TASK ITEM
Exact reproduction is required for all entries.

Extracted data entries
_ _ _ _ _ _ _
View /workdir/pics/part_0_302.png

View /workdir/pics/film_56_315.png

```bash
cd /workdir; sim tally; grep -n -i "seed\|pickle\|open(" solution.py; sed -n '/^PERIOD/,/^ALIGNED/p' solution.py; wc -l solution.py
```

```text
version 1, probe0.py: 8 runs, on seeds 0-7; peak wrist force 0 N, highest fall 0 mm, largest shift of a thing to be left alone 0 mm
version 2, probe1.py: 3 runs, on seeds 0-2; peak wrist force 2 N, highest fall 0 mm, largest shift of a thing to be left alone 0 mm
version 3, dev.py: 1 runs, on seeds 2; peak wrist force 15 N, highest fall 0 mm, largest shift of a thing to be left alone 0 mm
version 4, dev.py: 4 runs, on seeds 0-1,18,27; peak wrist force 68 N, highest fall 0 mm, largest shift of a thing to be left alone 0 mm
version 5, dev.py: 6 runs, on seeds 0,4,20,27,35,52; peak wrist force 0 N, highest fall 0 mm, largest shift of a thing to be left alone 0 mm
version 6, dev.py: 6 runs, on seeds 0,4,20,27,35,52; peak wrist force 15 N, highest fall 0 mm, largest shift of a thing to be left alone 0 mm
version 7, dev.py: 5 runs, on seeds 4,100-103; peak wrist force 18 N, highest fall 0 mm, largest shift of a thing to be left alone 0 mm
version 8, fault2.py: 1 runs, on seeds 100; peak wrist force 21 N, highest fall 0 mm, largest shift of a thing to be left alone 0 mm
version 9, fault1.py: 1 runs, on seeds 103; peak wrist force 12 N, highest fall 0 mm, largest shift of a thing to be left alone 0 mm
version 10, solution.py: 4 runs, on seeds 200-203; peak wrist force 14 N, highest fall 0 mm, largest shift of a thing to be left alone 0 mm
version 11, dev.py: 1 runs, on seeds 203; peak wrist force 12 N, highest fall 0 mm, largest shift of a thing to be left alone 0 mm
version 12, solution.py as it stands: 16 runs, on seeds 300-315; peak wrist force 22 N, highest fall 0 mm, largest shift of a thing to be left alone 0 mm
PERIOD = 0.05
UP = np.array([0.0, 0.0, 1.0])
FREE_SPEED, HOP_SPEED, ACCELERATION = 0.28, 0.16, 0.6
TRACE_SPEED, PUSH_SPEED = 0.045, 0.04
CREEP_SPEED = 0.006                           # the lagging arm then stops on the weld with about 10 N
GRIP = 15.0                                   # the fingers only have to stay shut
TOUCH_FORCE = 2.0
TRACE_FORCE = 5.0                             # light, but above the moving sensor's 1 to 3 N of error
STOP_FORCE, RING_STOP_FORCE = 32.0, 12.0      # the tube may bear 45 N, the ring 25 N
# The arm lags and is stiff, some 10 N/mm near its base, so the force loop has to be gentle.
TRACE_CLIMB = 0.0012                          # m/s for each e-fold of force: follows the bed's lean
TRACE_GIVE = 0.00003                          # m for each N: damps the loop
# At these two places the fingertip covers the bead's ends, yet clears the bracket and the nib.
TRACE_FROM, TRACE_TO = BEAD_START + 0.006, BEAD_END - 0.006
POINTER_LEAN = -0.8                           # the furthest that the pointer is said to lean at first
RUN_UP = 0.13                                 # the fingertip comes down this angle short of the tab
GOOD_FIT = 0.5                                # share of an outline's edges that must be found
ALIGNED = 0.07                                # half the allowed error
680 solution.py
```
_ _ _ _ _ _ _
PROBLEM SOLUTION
View /workdir/pics/part_0_302.png

View /workdir/pics/film_56_315.png

```bash
cd /workdir; sim tally; grep -n -i "seed\|pickle\|open(" solution.py; sed -n '/^PERIOD/,/^ALIGNED/p' solution.py; wc -l solution.py
```

```text
version 1, probe0.py: 8 runs, on seeds 0-7; peak wrist force 0 N, highest fall 0 mm, largest shift of a thing to be left alone 0 mm
version 2, probe1.py: 3 runs, on seeds 0-2; peak wrist force 2 N, highest fall 0 mm, largest shift of a thing to be left alone 0 mm
version 3, dev.py: 1 runs, on seeds 2; peak wrist force 15 N, highest fall 0 mm, largest shift of a thing to be left alone 0 mm
version 4, dev.py: 4 runs, on seeds 0-1,18,27; peak wrist force 68 N, highest fall 0 mm, largest shift of a thing to be left alone 0 mm
version 5, dev.py: 6 runs, on seeds 0,4,20,27,35,52; peak wrist force 0 N, highest fall 0 mm, largest shift of a thing to be left alone 0 mm
version 6, dev.py: 6 runs, on seeds 0,4,20,27,35,52; peak wrist force 15 N, highest fall 0 mm, largest shift of a thing to be left alone 0 mm
version 7, dev.py: 5 runs, on seeds 4,100-103; peak wrist force 18 N, highest fall 0 mm, largest shift of a thing to be left alone 0 mm
version 8, fault2.py: 1 runs, on seeds 100; peak wrist force 21 N, highest fall 0 mm, largest shift of a thing to be left alone 0 mm
version 9, fault1.py: 1 runs, on seeds 103; peak wrist force 12 N, highest fall 0 mm, largest shift of a thing to be left alone 0 mm
version 10, solution.py: 4 runs, on seeds 200-203; peak wrist force 14 N, highest fall 0 mm, largest shift of a thing to be left alone 0 mm
version 11, dev.py: 1 runs, on seeds 203; peak wrist force 12 N, highest fall 0 mm, largest shift of a thing to be left alone 0 mm
version 12, solution.py as it stands: 16 runs, on seeds 300-315; peak wrist force 22 N, highest fall 0 mm, largest shift of a thing to be left alone 0 mm
PERIOD = 0.05
UP = np.array([0.0, 0.0, 1.0])
FREE_SPEED, HOP_SPEED, ACCELERATION = 0.28, 0.16, 0.6
TRACE_SPEED, PUSH_SPEED = 0.045, 0.04
CREEP_SPEED = 0.006                           # the lagging arm then stops on the weld with about 10 N
GRIP = 15.0                                   # the fingers only have to stay shut
TOUCH_FORCE = 2.0
TRACE_FORCE = 5.0                             # light, but above the moving sensor's 1 to 3 N of error
STOP_FORCE, RING_STOP_FORCE = 32.0, 12.0      # the tube may bear 45 N, the ring 25 N
# The arm lags and is stiff, some 10 N/mm near its base, so the force loop has to be gentle.
TRACE_CLIMB = 0.0012                          # m/s for each e-fold of force: follows the bed's lean
TRACE_GIVE = 0.00003                          # m for each N: damps the loop
# At these two places the fingertip covers the bead's ends, yet clears the bracket and the nib.
TRACE_FROM, TRACE_TO = BEAD_START + 0.006, BEAD_END - 0.006
POINTER_LEAN = -0.8                           # the furthest that the pointer is said to lean at first
RUN_UP = 0.13                                 # the fingertip comes down this angle short of the tab
GOOD_FIT = 0.5                                # share of an outline's edges that must be found
ALIGNED = 0.07                                # half the allowed error
680 solution.py
```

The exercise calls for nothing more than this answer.